Rabbi Eric Grossman is Head of School at Frankel Jewish Academy in West Bloomfield, Michigan.
All learning is predicated upon an openness and willingness to change.
To learn is to change our knowledge and perspective, then perhaps our outlook and practice. This is why elementary and high school classrooms make such splendid learning communities: from toddlers to teens, children are in such a rapid and accelerated state of growth that change is indeed the only constant in their lives.
Paradoxically, the major impediment to the classroom as a learning community is the adult individual in the room in the most arrested form of development – the teacher. In the traditional classroom this is not a major issue since the roles of student and teacher are so clearly, and immutably, defined. Progressive education has fought this paradigm for well over half a century (with a good deal of success) incorporating the teacher as a fellow learner in the classroom, creating a truer learning community in the classroom itself.
What of the school as a whole? Here, the goal of creating a learning community is more challenging. In a classroom learning community the adult can, through pedagogical tzimtzum, set the stage for growth and creativity to emerge. If such a shift is fostered properly, the teacher will at times become one voice among the tens of youths who are in their natural mode of intellectual evolution. But as a faculty, teachers will remain the more conservative constituency in the school and least prone to growth and change. This is true in part because teachers are adults, and adults are naturally more set in their ways, having already solidified their thoughts, opinions, and practices. This is even more true for teachers who are generally, as a whole, risk-averse. This is not a slight, rather, it is a trait reflecting the common human desire for stability and security.
There is, however, a small percentage of humanity who embrace risk and prefer opportunity to security – they are called entrepreneurs.
The way to create a vibrant learning community, it seems to me, is to create schools that are entrepreneurial. This is not to be confused with the canard that we need to run our schools more like businesses; business is not entrepreneurship. Business is about systems, rules, and protocols, which can lead to better operations, but not directly to better learning communities. Entrepreneurship is about creating an environment where risk is not merely tolerated, it is embraced. Risk is associated with high returns, but also with danger. In creating learning communities we must create environments where teachers and students alike are encouraged to take risks, and while we cannot create environments which are completely safe for risk-taking, we can create school cultures with a high tolerance for risk and failure, understanding that without danger there is not real risk – nothing wagered, nothing gained.
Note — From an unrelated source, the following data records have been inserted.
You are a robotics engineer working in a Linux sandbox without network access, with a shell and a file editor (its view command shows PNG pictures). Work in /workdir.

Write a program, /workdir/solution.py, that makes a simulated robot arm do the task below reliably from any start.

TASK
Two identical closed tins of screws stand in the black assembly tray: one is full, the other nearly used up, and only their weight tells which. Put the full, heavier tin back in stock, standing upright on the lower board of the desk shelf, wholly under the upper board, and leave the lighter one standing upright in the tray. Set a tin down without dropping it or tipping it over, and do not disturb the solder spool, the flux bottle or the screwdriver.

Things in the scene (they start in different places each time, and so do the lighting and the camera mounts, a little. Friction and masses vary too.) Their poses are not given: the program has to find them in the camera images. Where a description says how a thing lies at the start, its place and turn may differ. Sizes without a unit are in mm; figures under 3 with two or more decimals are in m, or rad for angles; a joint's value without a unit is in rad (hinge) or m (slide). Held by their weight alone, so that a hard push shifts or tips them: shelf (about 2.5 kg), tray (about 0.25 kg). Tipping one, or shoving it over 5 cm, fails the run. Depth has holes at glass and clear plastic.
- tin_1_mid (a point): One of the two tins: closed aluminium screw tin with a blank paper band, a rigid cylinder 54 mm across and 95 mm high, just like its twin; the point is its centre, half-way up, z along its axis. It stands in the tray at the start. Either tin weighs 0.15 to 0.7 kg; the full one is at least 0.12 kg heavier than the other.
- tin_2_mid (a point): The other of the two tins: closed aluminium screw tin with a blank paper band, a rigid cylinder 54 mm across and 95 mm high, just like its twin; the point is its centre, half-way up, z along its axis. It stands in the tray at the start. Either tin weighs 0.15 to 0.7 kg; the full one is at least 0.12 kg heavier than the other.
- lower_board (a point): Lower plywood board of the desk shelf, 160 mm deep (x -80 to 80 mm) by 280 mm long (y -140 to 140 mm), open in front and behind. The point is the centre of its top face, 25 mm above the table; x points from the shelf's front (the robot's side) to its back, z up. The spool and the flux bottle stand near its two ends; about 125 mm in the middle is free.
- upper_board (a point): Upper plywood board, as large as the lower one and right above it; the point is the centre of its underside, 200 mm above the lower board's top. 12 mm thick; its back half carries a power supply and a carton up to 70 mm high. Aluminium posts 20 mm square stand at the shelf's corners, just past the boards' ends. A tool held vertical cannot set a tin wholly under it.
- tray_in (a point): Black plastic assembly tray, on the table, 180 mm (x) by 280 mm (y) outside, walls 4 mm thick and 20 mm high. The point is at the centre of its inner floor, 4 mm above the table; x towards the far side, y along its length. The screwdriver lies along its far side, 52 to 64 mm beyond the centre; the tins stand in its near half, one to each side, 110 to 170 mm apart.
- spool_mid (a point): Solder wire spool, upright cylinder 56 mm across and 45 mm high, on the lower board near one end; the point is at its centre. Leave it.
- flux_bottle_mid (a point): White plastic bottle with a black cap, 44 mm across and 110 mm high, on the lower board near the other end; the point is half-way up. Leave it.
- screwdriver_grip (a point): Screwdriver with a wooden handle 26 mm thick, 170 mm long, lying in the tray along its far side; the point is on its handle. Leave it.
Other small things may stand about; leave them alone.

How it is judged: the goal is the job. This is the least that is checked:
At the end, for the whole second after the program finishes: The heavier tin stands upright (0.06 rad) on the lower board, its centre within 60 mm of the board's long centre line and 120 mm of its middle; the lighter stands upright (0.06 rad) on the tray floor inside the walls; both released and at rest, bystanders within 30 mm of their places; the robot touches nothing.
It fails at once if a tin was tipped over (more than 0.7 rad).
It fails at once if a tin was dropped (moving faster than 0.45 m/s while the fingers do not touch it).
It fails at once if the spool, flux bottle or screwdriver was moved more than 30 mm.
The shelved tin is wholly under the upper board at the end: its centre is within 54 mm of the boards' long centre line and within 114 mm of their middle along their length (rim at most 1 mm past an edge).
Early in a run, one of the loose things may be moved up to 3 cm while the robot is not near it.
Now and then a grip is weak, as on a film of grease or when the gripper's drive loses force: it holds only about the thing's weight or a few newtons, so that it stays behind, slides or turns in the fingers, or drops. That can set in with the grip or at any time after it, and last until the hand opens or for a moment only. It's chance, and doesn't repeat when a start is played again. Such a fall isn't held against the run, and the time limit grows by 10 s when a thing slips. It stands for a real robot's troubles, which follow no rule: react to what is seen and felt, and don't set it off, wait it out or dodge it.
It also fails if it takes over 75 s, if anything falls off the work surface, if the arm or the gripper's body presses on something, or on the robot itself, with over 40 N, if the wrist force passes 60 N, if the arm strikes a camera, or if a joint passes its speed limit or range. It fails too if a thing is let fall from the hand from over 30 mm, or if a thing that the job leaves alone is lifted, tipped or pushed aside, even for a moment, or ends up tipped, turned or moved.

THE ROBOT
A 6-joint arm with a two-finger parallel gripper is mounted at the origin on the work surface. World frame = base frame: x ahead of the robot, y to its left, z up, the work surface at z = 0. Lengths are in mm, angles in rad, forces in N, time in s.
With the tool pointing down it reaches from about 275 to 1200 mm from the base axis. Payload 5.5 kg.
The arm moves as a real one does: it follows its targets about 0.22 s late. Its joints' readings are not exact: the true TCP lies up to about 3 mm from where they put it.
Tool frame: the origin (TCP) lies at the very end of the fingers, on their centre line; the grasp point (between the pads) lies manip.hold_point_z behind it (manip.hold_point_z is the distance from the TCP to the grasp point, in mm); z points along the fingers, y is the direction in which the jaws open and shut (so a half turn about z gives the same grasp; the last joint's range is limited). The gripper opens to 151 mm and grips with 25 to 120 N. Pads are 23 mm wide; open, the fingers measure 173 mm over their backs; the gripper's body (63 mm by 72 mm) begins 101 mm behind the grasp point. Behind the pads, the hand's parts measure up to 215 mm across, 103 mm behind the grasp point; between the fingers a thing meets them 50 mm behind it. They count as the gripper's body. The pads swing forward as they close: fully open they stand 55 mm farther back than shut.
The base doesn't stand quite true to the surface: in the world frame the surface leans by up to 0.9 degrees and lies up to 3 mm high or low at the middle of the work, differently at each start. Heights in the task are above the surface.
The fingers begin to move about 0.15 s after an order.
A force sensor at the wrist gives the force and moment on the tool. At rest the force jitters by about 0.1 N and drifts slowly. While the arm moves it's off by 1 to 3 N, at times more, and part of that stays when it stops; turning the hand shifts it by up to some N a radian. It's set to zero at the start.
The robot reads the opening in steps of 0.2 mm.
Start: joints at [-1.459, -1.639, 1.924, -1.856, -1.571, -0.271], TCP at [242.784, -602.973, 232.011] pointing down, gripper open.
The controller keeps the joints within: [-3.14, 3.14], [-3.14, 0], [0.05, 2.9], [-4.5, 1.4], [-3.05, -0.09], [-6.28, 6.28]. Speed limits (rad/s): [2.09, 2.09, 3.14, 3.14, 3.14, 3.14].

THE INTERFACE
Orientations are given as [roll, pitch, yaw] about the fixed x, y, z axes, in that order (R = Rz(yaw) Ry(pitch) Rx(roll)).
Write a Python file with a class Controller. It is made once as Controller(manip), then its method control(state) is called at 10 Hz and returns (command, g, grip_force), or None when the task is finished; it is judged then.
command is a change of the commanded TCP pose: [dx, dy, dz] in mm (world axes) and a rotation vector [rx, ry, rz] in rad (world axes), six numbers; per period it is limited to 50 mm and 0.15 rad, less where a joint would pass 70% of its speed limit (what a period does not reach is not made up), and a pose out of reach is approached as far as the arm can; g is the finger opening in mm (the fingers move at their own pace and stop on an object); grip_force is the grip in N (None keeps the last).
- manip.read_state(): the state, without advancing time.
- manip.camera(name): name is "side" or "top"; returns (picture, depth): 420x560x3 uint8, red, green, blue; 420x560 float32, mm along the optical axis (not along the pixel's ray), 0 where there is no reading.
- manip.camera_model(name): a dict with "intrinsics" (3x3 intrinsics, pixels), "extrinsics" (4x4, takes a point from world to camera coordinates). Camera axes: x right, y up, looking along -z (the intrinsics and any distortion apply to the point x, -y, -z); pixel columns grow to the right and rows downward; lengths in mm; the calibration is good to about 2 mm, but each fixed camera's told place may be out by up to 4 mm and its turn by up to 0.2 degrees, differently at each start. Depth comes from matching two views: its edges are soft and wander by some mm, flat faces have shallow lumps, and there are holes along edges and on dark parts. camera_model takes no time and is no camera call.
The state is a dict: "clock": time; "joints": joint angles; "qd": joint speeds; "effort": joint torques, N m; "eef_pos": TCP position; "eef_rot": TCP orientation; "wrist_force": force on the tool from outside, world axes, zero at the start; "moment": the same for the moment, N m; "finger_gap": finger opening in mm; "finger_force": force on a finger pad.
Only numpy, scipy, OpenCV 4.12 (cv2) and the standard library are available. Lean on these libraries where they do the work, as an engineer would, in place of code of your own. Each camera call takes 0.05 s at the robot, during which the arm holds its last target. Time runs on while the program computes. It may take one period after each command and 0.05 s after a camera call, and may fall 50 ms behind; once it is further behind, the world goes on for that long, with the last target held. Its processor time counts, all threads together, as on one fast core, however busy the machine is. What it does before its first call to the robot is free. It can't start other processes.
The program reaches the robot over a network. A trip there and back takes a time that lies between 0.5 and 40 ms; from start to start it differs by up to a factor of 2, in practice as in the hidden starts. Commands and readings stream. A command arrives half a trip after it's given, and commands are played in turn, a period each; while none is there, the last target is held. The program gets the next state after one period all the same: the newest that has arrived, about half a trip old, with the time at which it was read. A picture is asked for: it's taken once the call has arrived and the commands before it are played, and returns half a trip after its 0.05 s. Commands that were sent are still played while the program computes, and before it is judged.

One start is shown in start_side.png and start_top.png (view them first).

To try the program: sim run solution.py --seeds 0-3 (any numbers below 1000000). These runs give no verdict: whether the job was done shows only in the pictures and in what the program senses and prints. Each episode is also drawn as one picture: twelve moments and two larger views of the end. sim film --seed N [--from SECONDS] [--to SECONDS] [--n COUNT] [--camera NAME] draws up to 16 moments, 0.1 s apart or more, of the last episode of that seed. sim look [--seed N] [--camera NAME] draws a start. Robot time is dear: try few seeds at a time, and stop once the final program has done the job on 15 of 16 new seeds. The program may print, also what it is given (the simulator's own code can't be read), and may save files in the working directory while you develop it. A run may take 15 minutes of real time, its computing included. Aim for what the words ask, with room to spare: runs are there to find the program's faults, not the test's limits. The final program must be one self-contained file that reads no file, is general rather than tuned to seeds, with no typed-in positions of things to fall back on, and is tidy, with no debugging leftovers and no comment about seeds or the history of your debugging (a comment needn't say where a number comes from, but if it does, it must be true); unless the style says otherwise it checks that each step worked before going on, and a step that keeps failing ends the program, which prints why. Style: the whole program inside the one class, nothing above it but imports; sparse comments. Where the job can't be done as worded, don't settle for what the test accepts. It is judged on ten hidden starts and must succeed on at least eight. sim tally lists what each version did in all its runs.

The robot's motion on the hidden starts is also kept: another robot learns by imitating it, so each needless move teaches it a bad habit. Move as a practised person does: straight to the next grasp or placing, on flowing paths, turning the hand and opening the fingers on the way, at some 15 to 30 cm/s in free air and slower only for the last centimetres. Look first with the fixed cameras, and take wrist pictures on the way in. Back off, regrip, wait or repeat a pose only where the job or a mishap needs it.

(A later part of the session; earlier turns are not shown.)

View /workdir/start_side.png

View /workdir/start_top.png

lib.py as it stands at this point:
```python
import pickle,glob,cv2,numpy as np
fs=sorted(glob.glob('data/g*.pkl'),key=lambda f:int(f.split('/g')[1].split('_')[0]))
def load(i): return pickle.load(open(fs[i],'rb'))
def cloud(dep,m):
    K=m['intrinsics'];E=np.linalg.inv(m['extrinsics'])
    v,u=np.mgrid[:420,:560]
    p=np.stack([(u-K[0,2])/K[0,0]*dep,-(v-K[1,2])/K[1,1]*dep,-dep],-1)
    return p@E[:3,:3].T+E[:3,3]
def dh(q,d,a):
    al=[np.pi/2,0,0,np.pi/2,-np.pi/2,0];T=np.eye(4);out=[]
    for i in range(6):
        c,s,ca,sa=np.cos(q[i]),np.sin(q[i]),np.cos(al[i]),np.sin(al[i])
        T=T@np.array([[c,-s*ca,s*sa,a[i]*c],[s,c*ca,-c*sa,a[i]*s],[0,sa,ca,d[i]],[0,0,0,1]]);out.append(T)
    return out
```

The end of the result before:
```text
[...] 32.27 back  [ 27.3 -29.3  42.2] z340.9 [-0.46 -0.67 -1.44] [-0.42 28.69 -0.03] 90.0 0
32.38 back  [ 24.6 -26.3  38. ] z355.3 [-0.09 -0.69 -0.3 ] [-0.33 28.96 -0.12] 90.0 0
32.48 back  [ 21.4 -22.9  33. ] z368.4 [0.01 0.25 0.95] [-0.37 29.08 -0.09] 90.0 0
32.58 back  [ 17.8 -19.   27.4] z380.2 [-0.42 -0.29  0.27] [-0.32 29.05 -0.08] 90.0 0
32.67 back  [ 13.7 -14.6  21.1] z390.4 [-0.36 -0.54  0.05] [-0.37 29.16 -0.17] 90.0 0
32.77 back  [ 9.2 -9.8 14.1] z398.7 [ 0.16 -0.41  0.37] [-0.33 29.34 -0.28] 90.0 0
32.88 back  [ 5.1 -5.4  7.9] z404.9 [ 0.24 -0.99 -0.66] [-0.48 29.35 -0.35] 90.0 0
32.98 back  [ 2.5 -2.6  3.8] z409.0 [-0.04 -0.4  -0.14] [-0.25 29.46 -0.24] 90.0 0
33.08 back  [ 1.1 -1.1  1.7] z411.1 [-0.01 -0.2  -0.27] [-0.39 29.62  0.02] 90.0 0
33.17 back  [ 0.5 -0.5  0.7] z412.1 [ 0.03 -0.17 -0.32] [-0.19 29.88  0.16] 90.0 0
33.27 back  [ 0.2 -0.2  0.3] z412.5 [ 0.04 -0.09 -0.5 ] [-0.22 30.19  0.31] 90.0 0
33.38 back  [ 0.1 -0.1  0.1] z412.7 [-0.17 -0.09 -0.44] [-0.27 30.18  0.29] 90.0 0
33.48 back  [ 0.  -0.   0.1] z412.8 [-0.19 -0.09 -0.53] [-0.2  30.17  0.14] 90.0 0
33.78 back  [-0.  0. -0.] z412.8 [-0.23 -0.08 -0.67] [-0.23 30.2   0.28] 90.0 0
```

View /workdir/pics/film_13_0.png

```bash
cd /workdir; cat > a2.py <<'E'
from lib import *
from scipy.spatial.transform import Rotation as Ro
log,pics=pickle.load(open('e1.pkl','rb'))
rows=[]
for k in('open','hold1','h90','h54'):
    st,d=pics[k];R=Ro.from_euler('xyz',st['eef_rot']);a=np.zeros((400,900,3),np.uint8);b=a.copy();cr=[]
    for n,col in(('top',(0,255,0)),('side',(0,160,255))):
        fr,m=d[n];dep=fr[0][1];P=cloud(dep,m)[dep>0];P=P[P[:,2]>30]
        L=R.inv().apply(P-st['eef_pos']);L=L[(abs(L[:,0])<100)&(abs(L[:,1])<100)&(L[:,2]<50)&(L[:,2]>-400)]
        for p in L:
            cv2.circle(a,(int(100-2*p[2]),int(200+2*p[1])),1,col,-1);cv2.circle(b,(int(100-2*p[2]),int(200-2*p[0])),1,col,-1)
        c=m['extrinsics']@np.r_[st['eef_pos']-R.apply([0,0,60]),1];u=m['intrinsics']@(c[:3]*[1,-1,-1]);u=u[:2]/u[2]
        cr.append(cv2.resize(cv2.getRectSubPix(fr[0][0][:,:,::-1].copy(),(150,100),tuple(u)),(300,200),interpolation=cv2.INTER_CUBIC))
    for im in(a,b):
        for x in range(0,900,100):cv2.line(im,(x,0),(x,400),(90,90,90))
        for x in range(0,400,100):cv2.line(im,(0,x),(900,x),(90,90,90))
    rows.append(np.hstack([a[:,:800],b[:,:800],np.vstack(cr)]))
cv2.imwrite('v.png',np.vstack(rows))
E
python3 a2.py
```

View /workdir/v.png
Not everyone is cut out for such a culture. Many people select a career in education because of its stability and predictability. There are genuine advantages to schools that place high value on consistency and dependability; such faculty and administrators are good matches for these schools. Schools that strive to become learning communities, however, need to attract educational entrepreneurs who have chosen education for its myriad possibilities and potentialities with all of the attendant risks and dangers. Creating such a community is itself fraught with risk, since it will inevitably involve parting with fine teachers who are better suited to more constant environments. Further, educational entrepreneurs remain in any particular learning community for a short number of years as they learn, grow, mature, and graduate to new environments and new challenges.
Indeed, for schools to become learning communities, change needs to be more than a one-time event; change must be the norm. A community of learners who are always evolving means developing some level of comfort with the reality that people will always be moving on. Moreover, by attracting personalities who themselves seek change, opportunity, and risk, the school learning community invites upon itself a constant turnover of talent who look to the school as a stepping-stone to further growth. On the model of a teaching-hospital, schools that seek to be learning communities should seek out the best and brightest learners and invest in them heavily – with mentoring and professional development, without expectation that the school will accrue the direct benefit of that teacher’s long time service. The indirect benefit will be a reputation of learning excellence that will attract a constant stream of new energy and talent – the best doctors are found in the teaching hospitals. In a learning community the profile of the staff will mirror that of the student: open, eager, learning, and graduating; a constant cycle of growth where the only constant is change. We must not only embrace this consequence – we should foster it.